The researchers did not know whether the participants had long COVID, according to The New York Times, making it difficult to discern if that condition — in which people have chronic health problems that continue long after the initial coronavirus infection — played any role in the changes of some patients’ brains.
“One key question,” Hu said, “is whether we can find a predictor, or baseline” for who is most at risk after a COVID-19 infection.
“Some people continue to have persistent symptoms, now almost two years after the initial infection, whereas some other people, after an initial six months or so, their symptoms start to improve,” said Hu, who is studying brain fog and dementia in coronavirus patients. “We don’t know how they’re different, because when we assessed their cognition early on, they look pretty similar to each other.”
Such information, he said, could help “get them treatment sooner.”
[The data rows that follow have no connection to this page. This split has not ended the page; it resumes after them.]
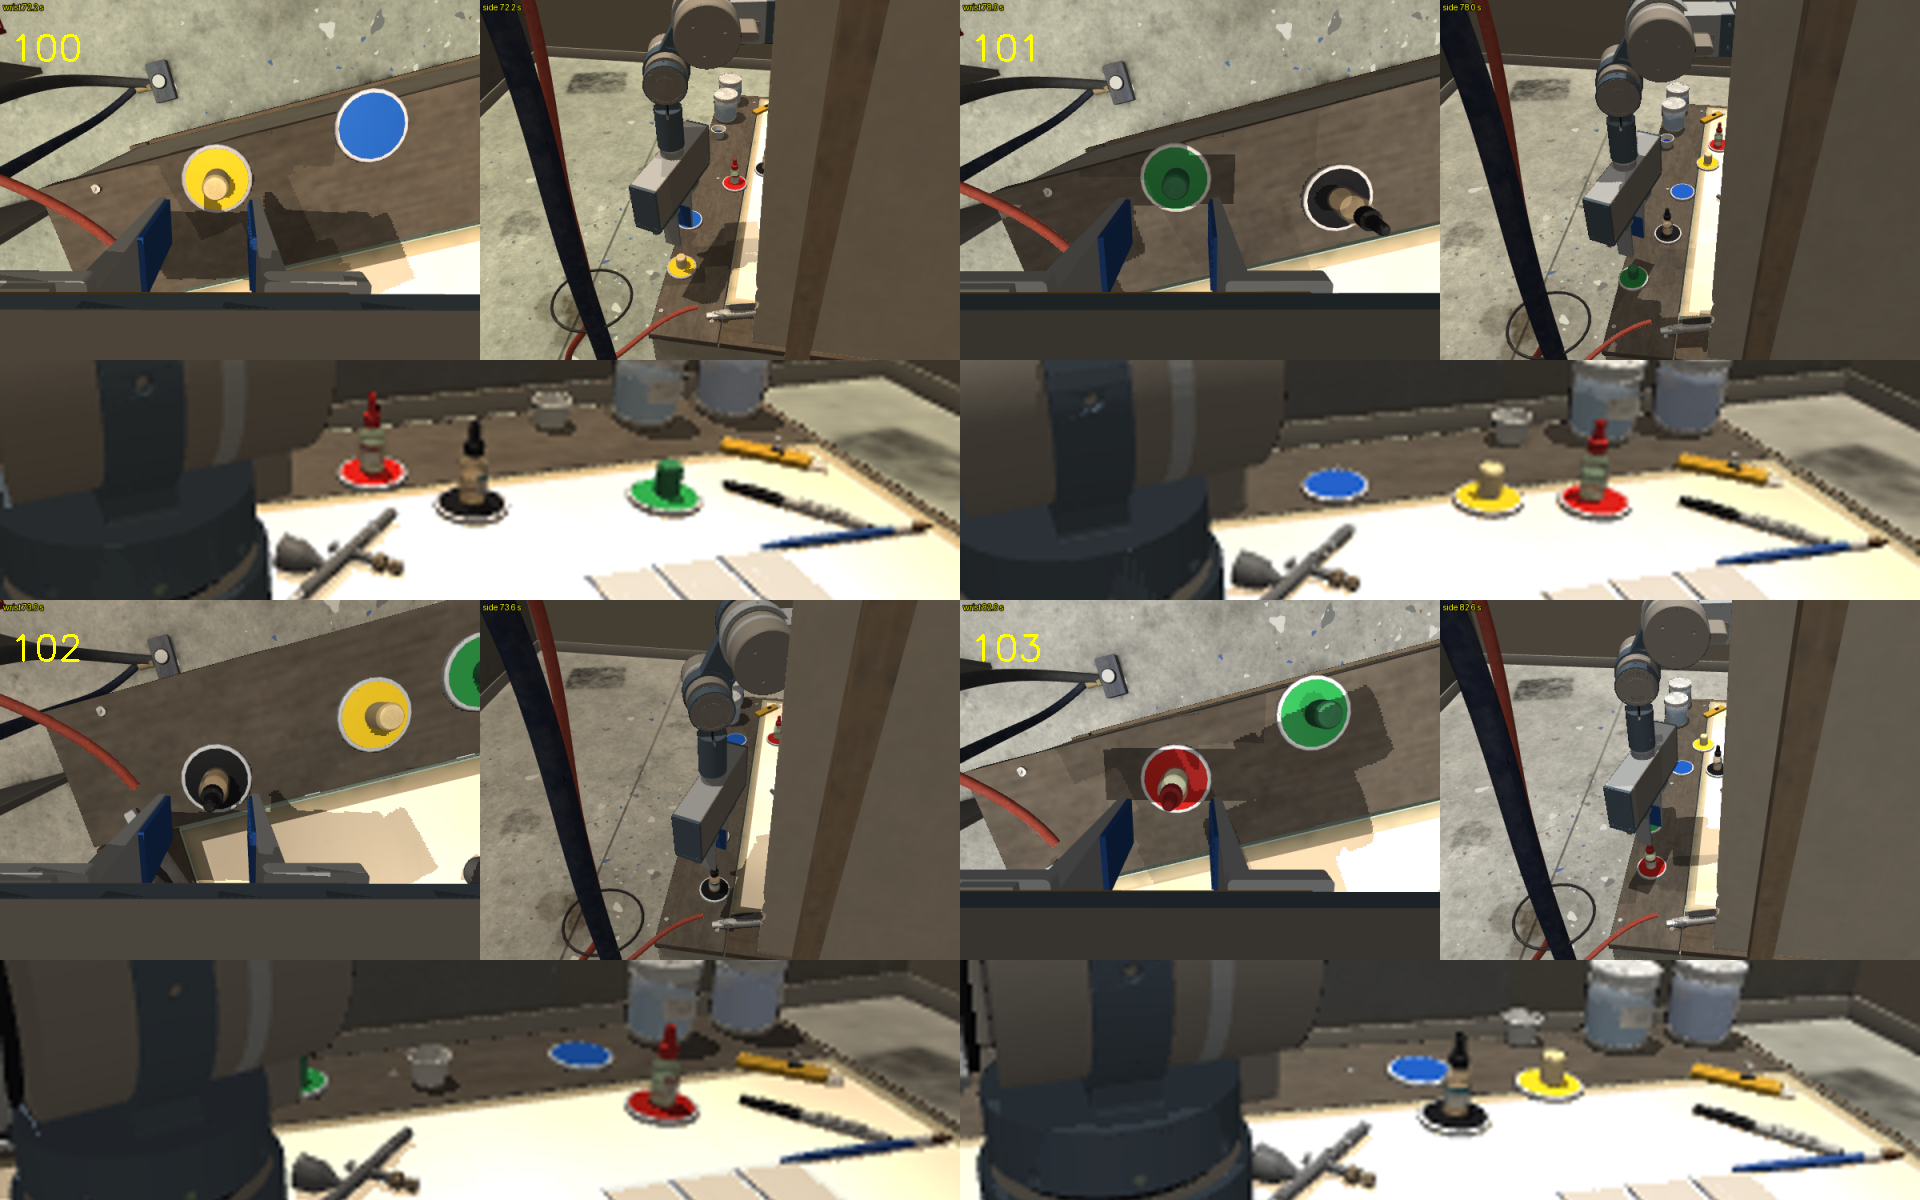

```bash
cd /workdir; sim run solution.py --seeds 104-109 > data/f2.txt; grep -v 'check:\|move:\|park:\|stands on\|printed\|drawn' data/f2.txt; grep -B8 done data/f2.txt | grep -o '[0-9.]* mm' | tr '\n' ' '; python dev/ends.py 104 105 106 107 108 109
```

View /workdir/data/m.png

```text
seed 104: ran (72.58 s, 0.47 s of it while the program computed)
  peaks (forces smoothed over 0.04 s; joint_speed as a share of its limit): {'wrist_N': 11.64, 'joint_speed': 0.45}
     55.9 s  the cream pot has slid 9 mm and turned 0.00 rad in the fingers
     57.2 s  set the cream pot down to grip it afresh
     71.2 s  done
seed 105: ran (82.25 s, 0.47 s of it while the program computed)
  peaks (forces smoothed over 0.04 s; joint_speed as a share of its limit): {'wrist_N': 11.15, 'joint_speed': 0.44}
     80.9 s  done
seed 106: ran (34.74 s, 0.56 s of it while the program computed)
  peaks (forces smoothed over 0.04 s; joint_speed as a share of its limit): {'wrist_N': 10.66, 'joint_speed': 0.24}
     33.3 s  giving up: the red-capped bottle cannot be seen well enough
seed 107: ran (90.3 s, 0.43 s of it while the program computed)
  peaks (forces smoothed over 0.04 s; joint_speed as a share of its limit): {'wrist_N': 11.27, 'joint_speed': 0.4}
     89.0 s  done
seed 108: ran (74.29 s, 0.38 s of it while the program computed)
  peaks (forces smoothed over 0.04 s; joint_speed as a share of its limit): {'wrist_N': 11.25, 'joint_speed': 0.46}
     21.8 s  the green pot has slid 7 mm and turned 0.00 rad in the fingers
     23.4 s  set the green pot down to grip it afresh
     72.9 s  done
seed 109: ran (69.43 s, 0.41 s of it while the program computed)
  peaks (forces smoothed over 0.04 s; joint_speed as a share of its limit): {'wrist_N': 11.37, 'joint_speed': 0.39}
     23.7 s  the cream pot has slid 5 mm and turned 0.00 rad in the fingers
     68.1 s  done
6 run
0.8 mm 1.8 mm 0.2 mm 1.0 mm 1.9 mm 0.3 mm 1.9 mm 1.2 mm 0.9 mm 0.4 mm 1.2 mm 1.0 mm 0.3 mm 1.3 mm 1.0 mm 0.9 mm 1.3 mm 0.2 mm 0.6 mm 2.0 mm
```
Both Hu and Blatt said COVID-19′s impact on the brain could have worrisome implications for society at large, especially if a sizable number of people have cognitive and physical impairments.
For instance, experts believe as many as 30% of those who contract the coronavirus develop long COVID. In the U.S., that would amount to 24 million. If a similar number suffer cognitive issues, spiraling medical bills and the loss of productivity would resonate in the economy.
Hu and Blatt also raised concerns that patients who have lingering health issues after a coronavirus infection aren’t taken seriously when they seek disability benefits or medical treatment.
“There’s a lot of misconception that’s very similar to the misconception over chronic fatigue,” Hu said, adding that even some physicians can be dismissive when patients complain about their condition.
“The one thing that frustrates us is that these are people who are not feeling well, and in addition to looking for ways to get better and participating in research, they have to defend themselves against family and health care providers who say, ‘There’s nothing wrong you.’”
Blatt hopes studies like this bolster the credibility of those who argue that COVID-19 takes a lingering toll on many patients.
“As someone who’s fought with insurance companies, I’m hoping that this gives us some backing. Patients are not just milking this,” she said. “My patients want to get better and go back to their lives.”
The brain study is just the latest on the lingering impact of COVID-19 on the body.
One study published earlier this year, for instance, found that a number of coronavirus patients mysteriously developed cardiovascular disease weeks or even months after being diagnosed.
“We know that there are many patients — somewhere between 10% and 30% — who have had COVID and are still suffering,” said Dr. David Landers, the associate director of the Heart & Vascular Hospital at Hackensack University Medical Center. “So the COVID phenomenon can be a durable one and persistent.”